One of the things I need to be happy and productive is an inspiring space.
It took me years to realize this wasn’t selfish, it was essential to my ability to serve my clients and be the mom, wife, revival guide and marketing badass I need to be every day. With no break from this home, I began to see that the smudged, inconsistent paint throughout the home was really bugging me. Our bedrooms have never had enough space for books and clothes and our patio needed to be entirely replaced. And overall, I was not feeling the “yay, ahhh” I have felt from other homes.
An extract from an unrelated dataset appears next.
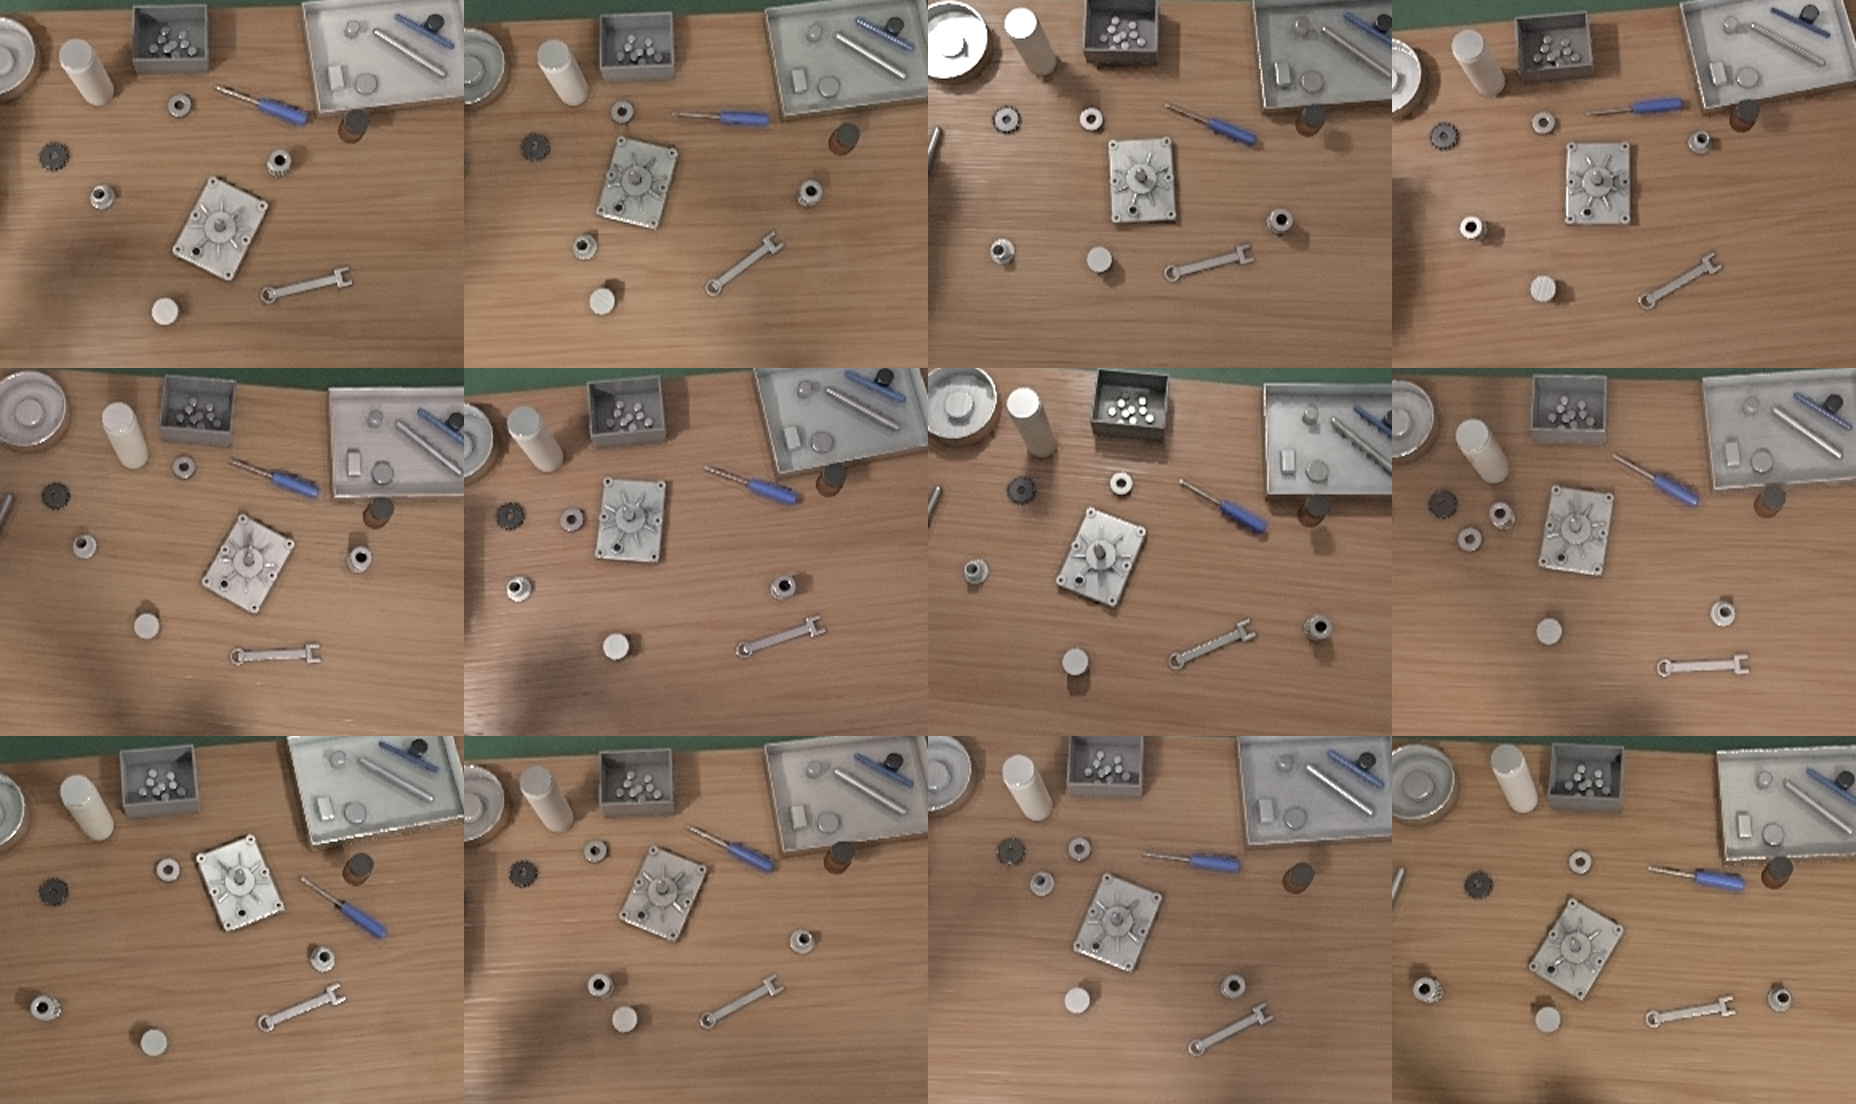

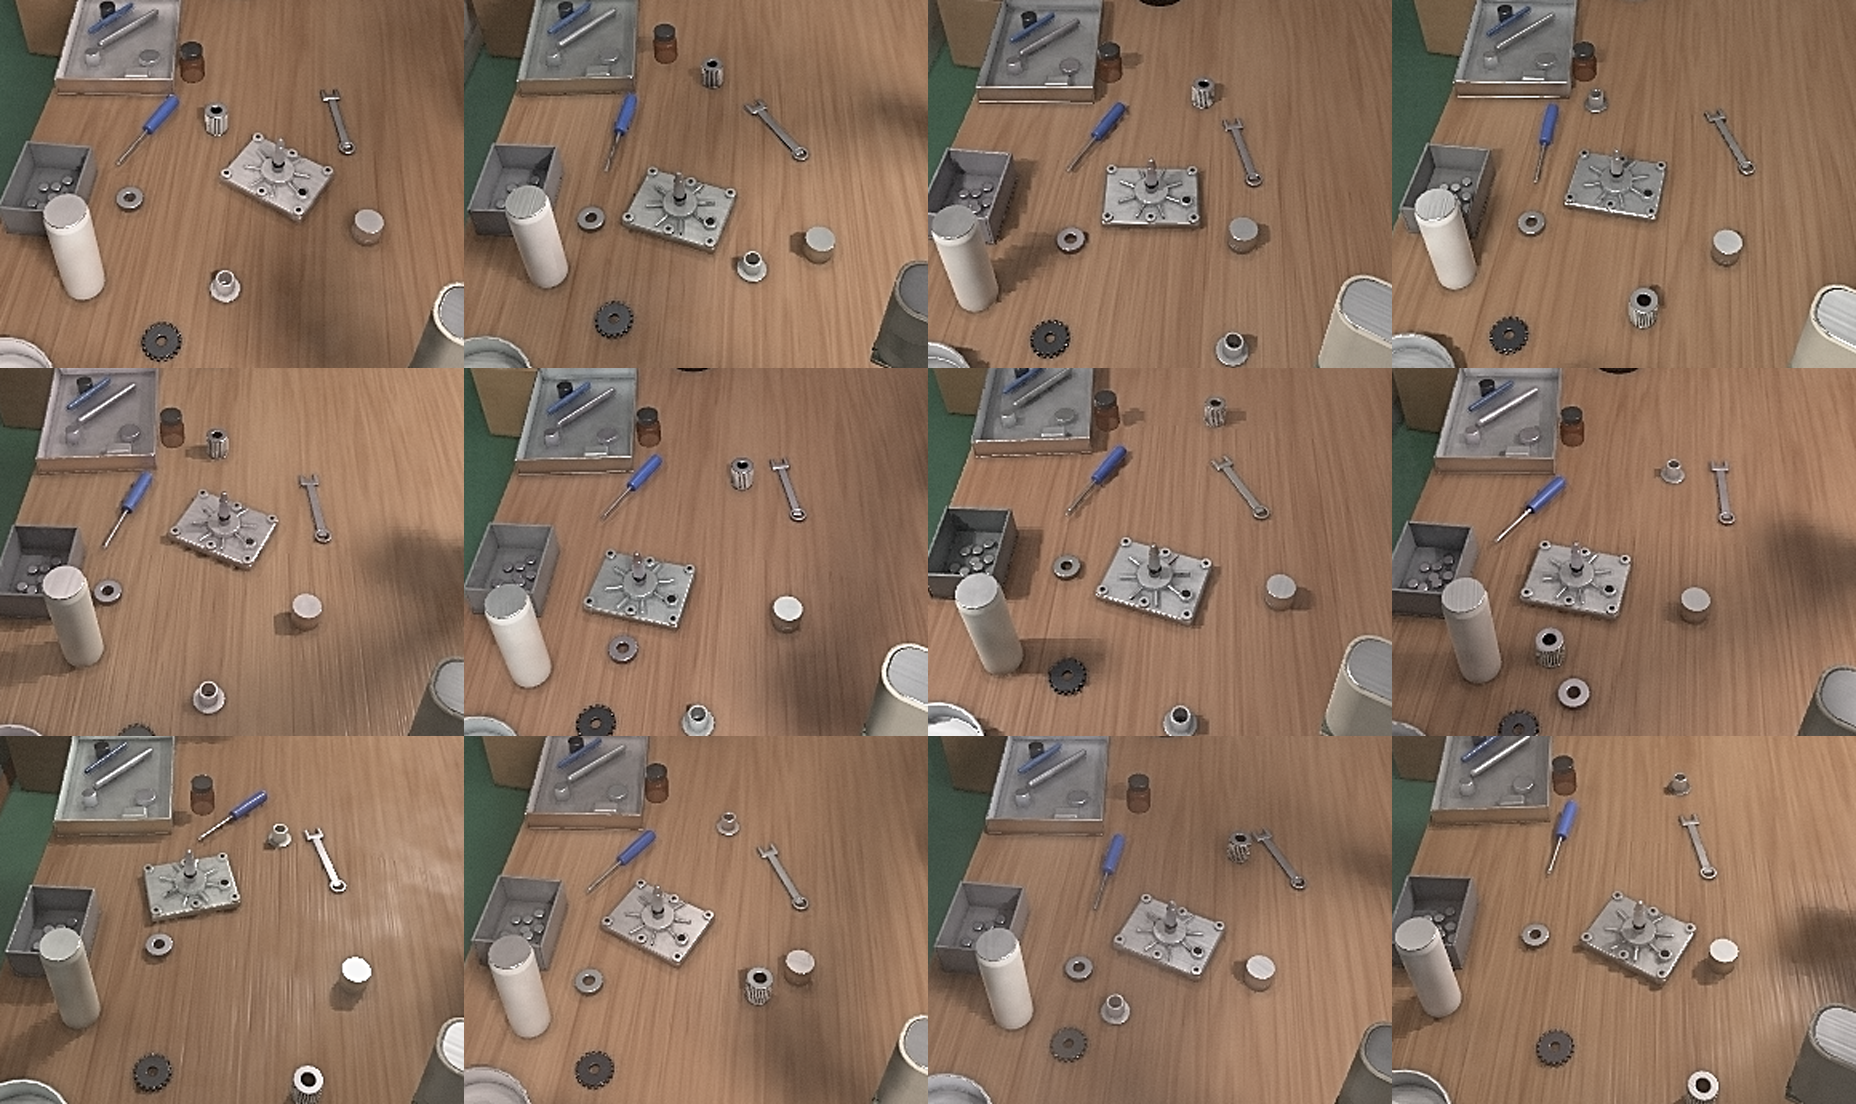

Everything I do stems from my home. I felt a lot of guilt for not being grateful for my current environment and the sounds of “who do you think you are?” from my childhood filled my brain. And then it hit me. I am a 40-something entrepreneur who needs to stop settling for “ok” personally when she advocates for her clients to always have “YAYYYY!!!!” everyday.
So I hired a designer. Together, we prioritized my “need to have’s” versus “nice to have’s”. And like any optimization project, the more I got into things, the more things I found that needed attention. I wanted to be able to turn my brain off and not see things that I was seeing, but I couldn’t.
I felt like a chaos addict. Why on earth would I want to add more ideas to the mess versus just getting one project done?
As the carpenters left today, I walked upstairs to see the work in progress and although nothing is in place, I saw a sense of progress and could envision the new, optimized environment.
Then I took a breath and realized that I wasn’t addicted to chaos. I was finally in a place where I was ready and able to invest (time and money) in order.
As we grow and develop personally and professionally, we have to embrace that there is unavoidable messiness before we get to a higher order.
Are there things you are putting off because it feels messy, uncomfortable, selfish or chaotic?
Change isn’t always easy, tidy…. or quiet.